I am treating HepG2 cells with Lipoprotein. I seed cells in serum media (10%). Just before treatment, I change media to serum free media. Should I maintain cells in serum free media for 12 hours prior to the treatment?
I agree that for signalling events serum starvation is frequently pivotal. To see short term signalling such as growth factor receptor activation I prefer to starve the cells for just one or two hours. If I do this overnight the cells have gone into a sort of senescent state and the phosphorylation events are more variable.
If you want to know whether the serum would mask the effect of your treatment or not, I will tell you what I always do with my cell. I work with cytokines (pro-inflammatory cytokines) on cells and it is well known that high concentration of serum affects the effectiveness of those cytokines (in vitro). Therefore, I seed my cells in 5% serum for 24h before I add the cytokines, then I wash the cells three times by serum-free medium and I add my inducer with serum free medium or in 1%. We got clear effect as we expected
Serum is a great amount of cytokines and growth factors among other things. Frequently, we subject the cell to a starving period (8-16hours) after start any treatment with drugs or small molecules.

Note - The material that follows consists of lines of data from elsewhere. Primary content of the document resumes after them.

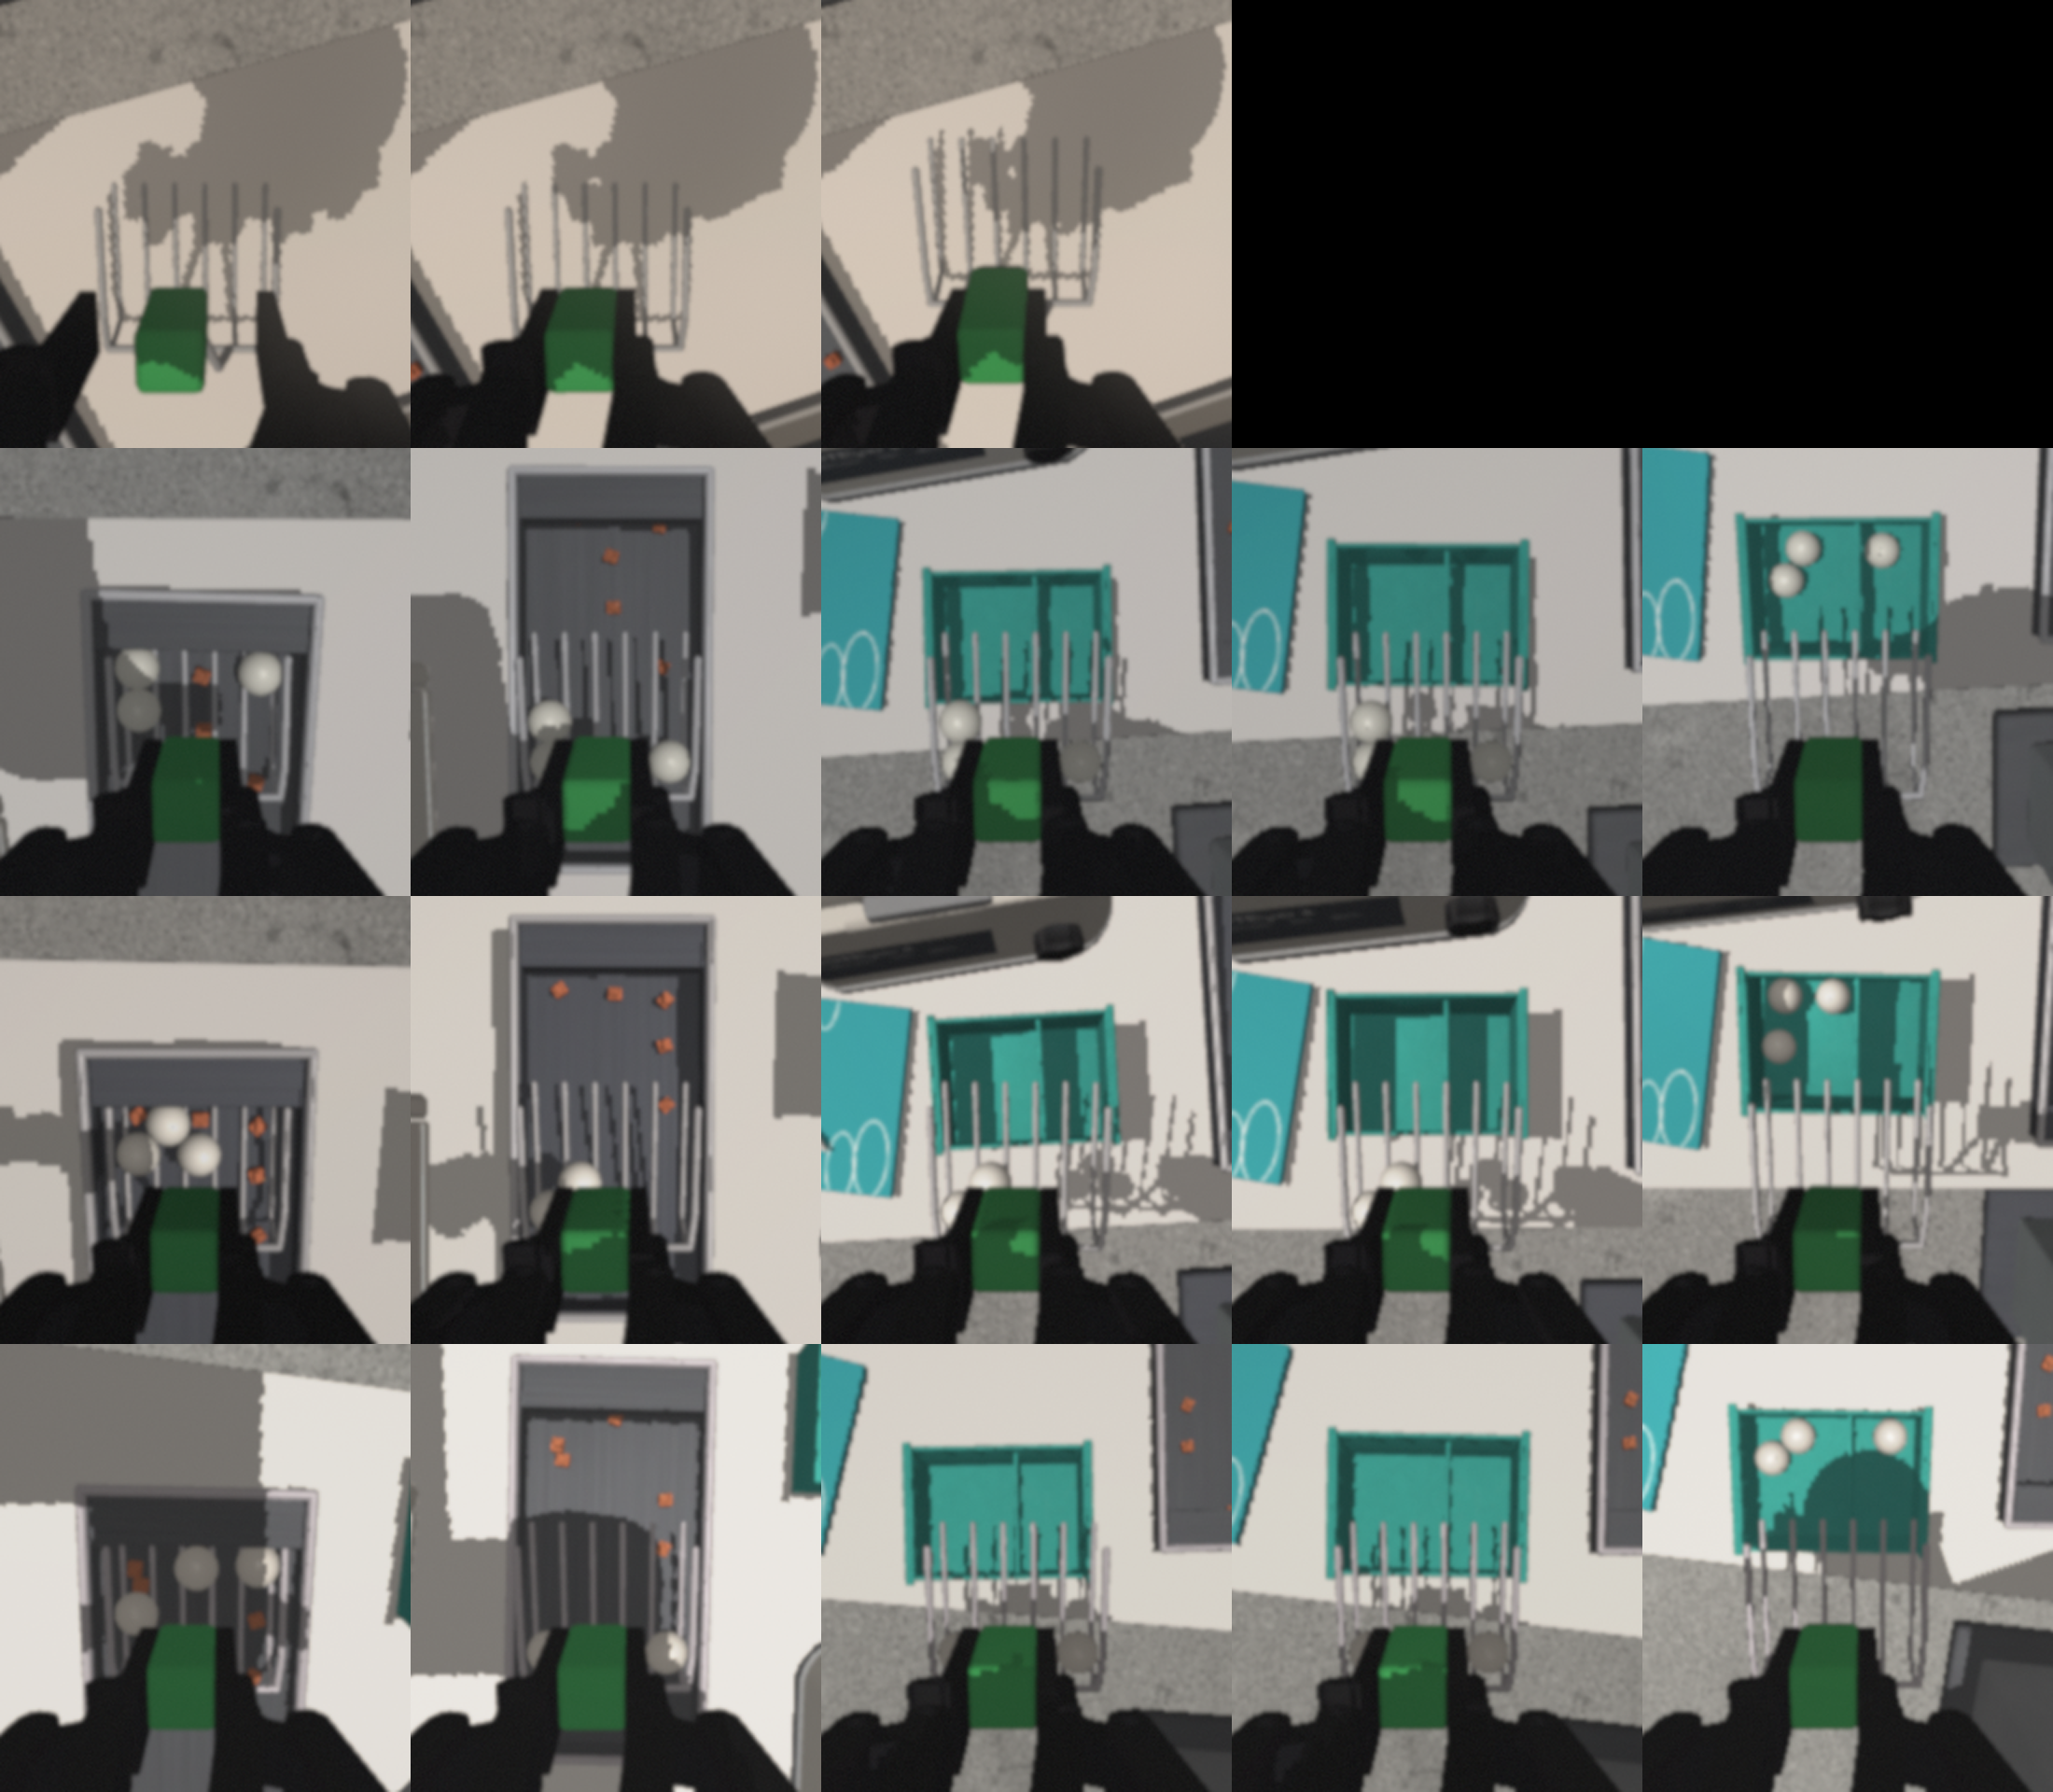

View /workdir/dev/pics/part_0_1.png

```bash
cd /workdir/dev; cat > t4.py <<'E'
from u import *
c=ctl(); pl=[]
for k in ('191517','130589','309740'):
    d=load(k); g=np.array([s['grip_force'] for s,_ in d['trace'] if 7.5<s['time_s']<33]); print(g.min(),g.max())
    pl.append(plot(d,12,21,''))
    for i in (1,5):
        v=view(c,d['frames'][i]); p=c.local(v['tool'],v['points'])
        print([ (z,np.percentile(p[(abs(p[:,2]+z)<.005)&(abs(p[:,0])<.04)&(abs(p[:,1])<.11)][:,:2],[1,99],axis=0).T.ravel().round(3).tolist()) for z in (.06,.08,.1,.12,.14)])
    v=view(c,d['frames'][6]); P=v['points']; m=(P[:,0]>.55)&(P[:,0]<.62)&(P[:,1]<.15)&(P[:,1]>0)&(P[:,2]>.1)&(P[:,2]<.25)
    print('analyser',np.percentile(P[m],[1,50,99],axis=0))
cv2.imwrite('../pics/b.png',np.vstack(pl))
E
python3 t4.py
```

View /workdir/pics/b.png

If your goal are study effects such as phosporilation or other transitory post-translational modification you should subject your cell to starving.
As mentioned for Niyaz Al-sharabi, starving conditions may vary according to the cell type or experimental conditions.

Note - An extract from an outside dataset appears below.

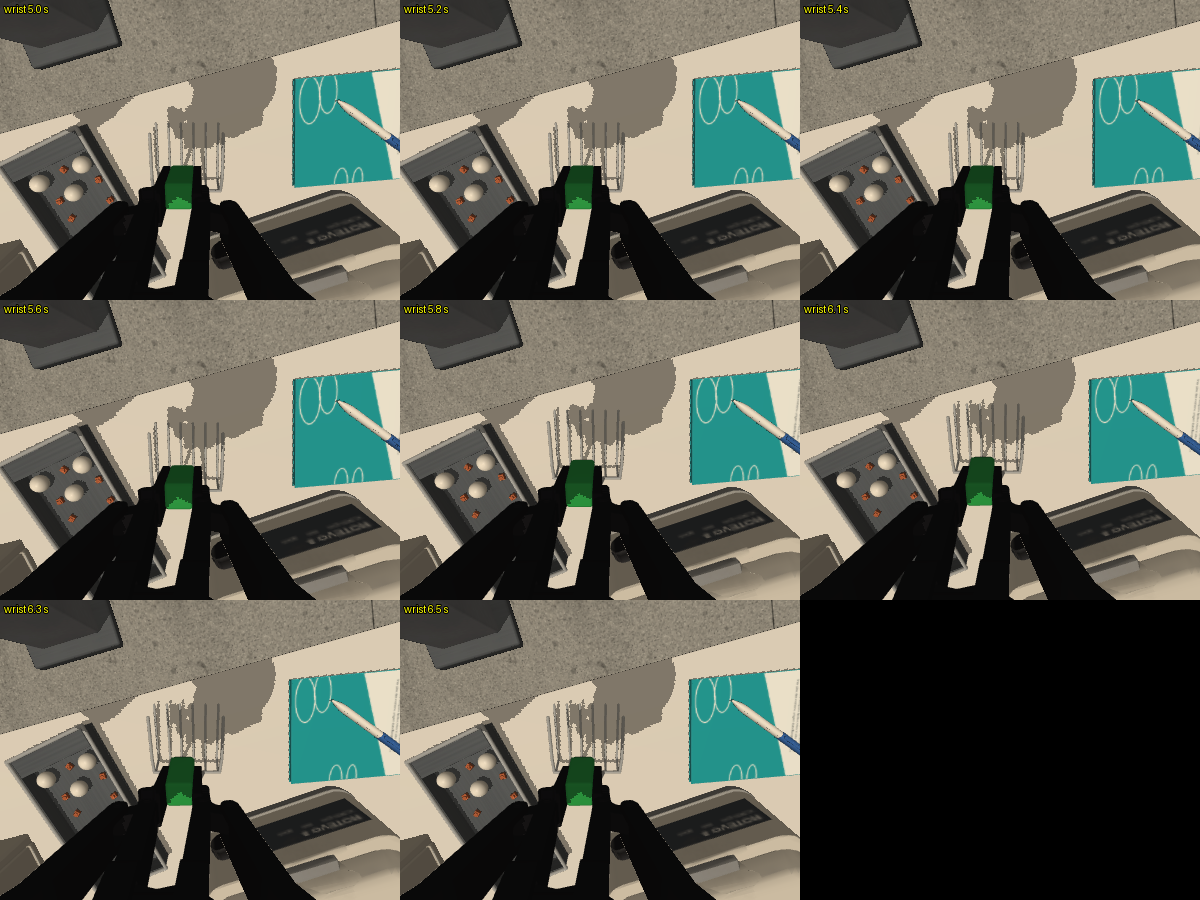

I have been worked if some cells quite sensitive to starving conditions. To solve this issue I did a gradual conditioning of the cell into less amount of serum/daily until obtain cells in serum free.
But you need to remember that in vitro experiments always will show some kind of bias. Try your treatments in serum free compared with the normal media conditions.
I agree that for signalling events serum starvation is frequently pivotal. To see short term signalling such as growth factor receptor activation I prefer to starve the cells for just one or two hours. If I do this overnight the cells have gone into a sort of senescent state and the phosphorylation events are more variable.